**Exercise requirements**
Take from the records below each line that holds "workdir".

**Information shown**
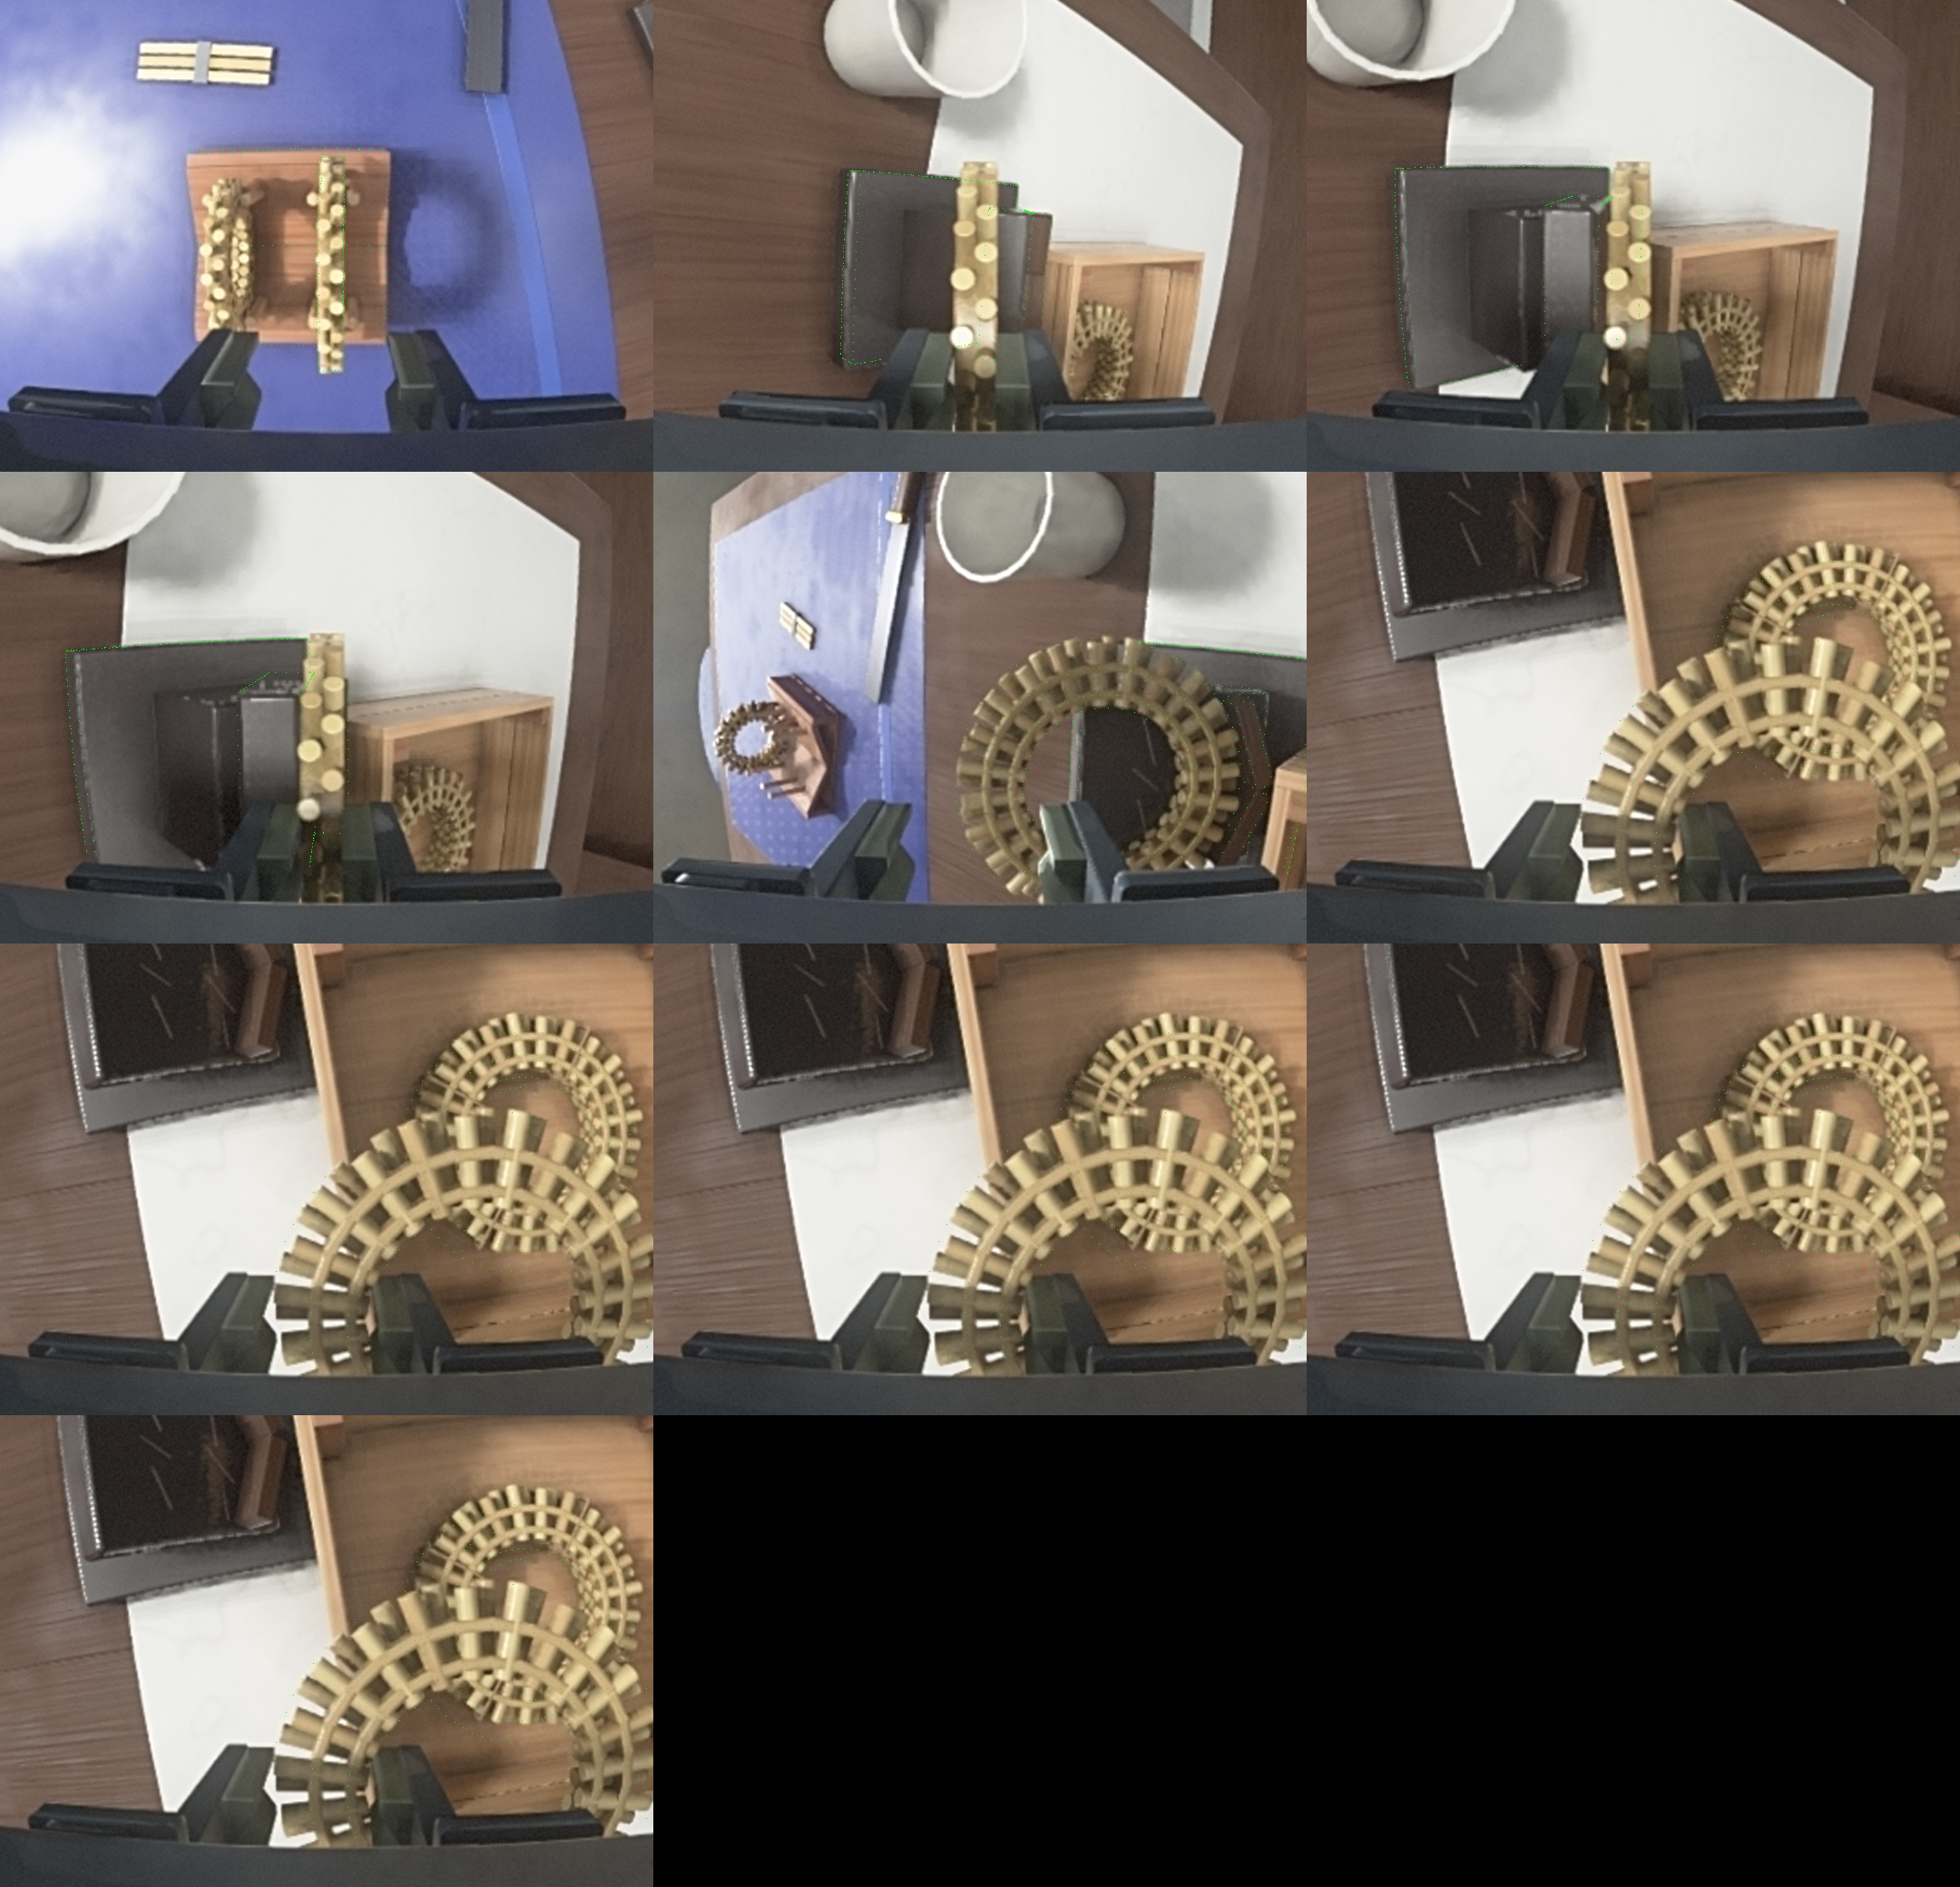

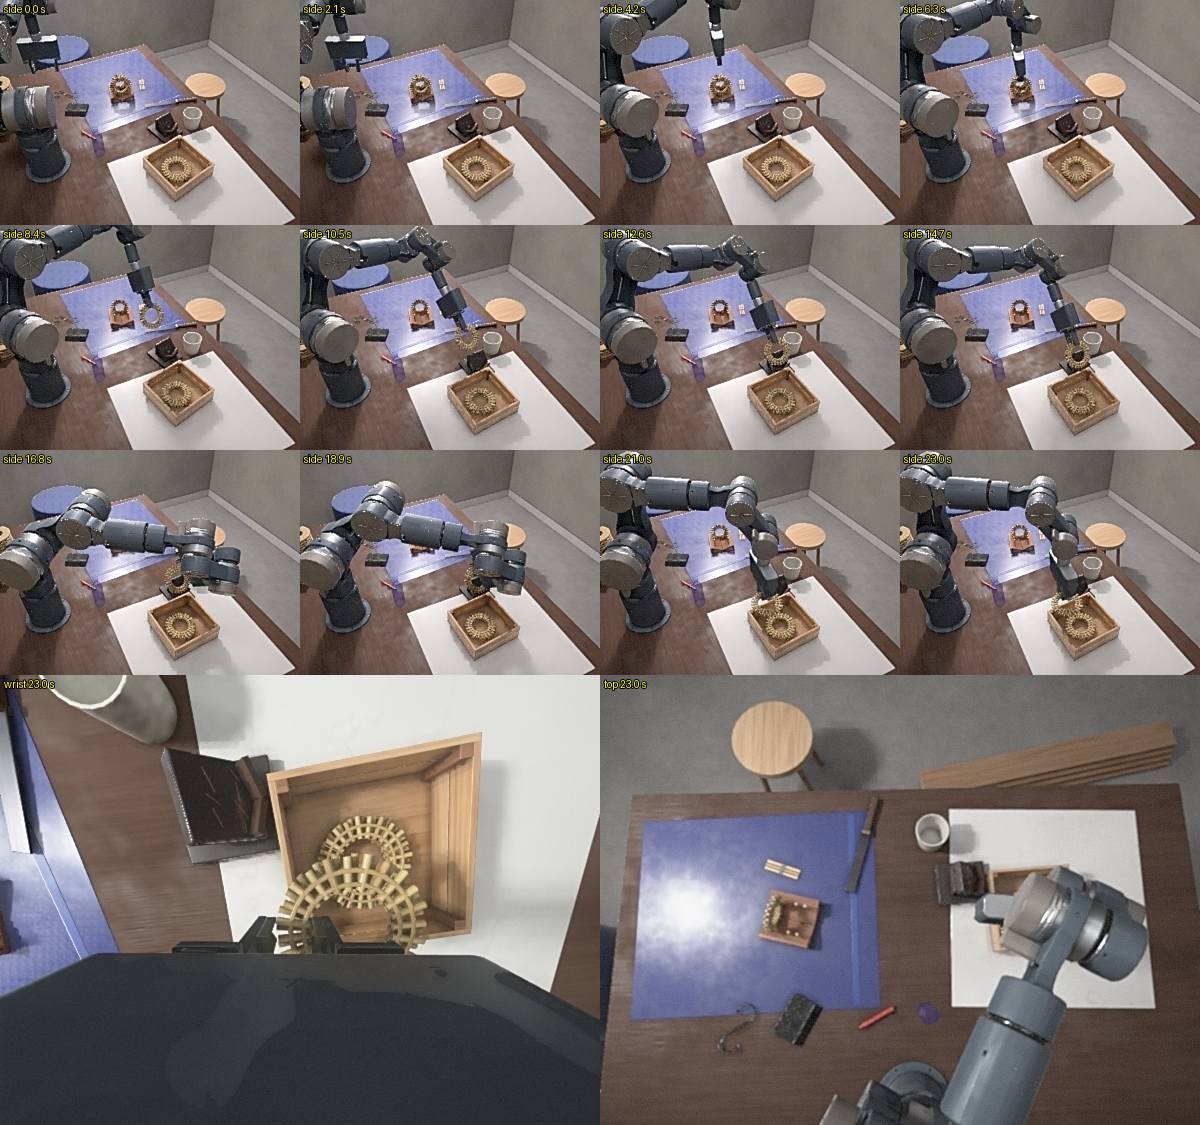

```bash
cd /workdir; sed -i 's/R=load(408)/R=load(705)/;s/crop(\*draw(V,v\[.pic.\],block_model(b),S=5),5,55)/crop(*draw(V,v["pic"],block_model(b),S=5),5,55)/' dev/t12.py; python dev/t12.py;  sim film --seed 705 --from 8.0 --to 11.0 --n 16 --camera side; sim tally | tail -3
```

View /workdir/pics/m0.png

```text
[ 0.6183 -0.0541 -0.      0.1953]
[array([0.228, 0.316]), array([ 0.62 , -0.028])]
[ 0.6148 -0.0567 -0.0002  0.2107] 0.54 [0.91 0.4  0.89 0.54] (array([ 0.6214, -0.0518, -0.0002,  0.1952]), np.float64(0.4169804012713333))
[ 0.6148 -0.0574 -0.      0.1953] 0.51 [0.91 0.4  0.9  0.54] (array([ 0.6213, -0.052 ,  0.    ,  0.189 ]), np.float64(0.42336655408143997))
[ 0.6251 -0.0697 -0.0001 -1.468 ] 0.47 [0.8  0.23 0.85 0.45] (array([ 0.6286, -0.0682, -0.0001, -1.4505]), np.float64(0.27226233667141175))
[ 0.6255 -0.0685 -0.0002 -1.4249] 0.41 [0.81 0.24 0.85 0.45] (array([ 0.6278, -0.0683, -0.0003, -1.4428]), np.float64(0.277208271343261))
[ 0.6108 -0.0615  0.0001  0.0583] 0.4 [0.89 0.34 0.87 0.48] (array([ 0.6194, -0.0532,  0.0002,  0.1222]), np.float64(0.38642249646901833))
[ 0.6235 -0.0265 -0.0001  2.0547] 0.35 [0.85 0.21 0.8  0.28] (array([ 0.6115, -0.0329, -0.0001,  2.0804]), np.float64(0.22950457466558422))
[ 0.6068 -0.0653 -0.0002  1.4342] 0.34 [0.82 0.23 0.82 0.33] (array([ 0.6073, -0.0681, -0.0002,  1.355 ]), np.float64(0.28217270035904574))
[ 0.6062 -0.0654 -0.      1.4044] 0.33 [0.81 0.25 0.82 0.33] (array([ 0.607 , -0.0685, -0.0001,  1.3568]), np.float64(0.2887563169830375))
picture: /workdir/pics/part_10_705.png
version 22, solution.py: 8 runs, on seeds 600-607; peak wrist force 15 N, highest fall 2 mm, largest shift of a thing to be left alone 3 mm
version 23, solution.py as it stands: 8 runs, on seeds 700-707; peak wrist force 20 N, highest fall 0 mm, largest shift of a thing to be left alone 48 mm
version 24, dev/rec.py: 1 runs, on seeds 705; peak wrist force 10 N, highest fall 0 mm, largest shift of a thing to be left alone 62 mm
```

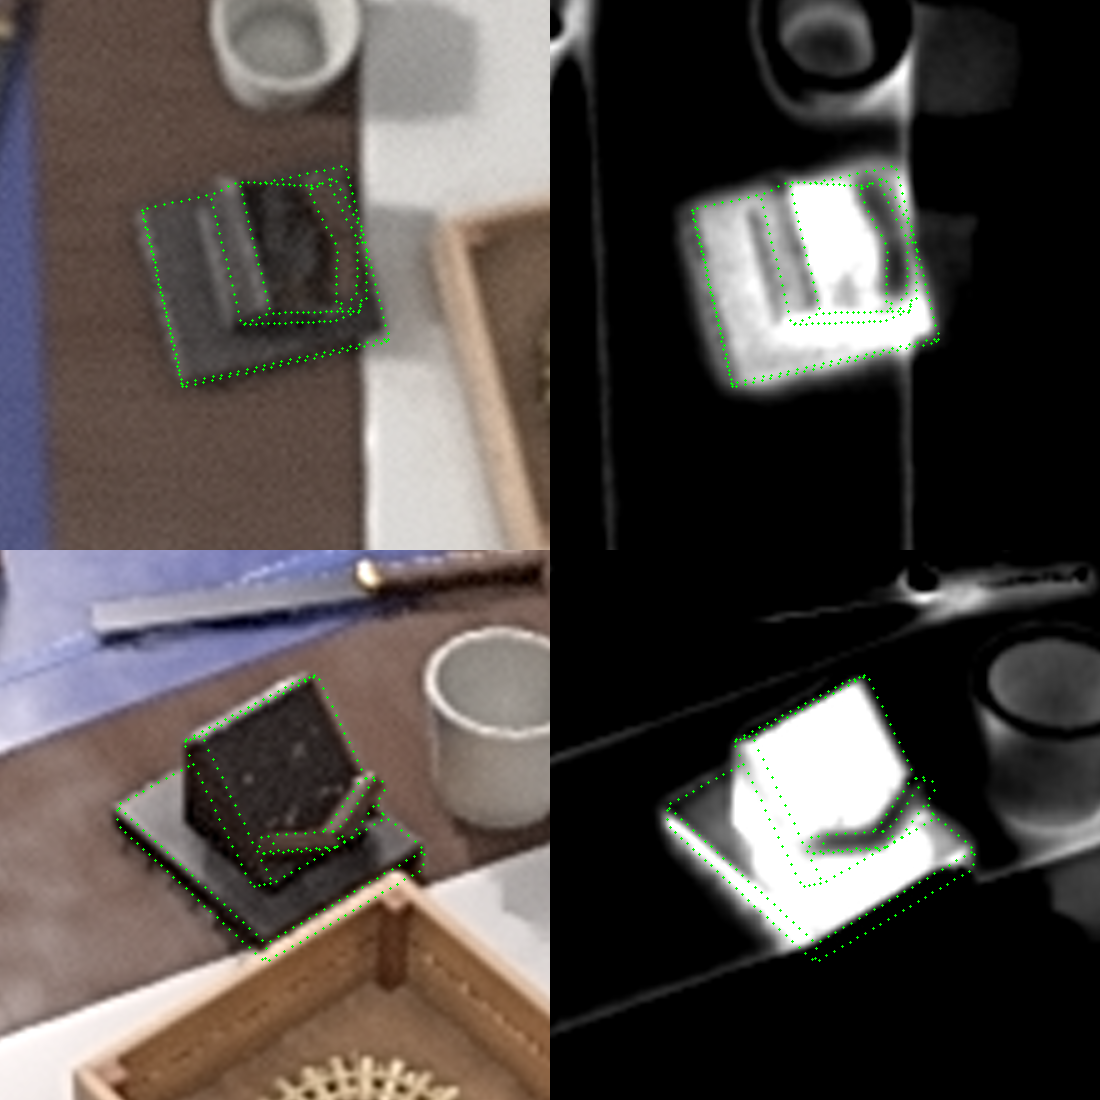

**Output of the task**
cd /workdir; sed -i 's/R=load(408)/R=load(705)/;s/crop(\*draw(V,v\[.pic.\],block_model(b),S=5),5,55)/crop(*draw(V,v["pic"],block_model(b),S=5),5,55)/' dev/t12.py; python dev/t12.py;  sim film --seed 705 --from 8.0 --to 11.0 --n 16 --camera side; sim tally | tail -3
View /workdir/pics/m0.png
picture: /workdir/pics/part_10_705.png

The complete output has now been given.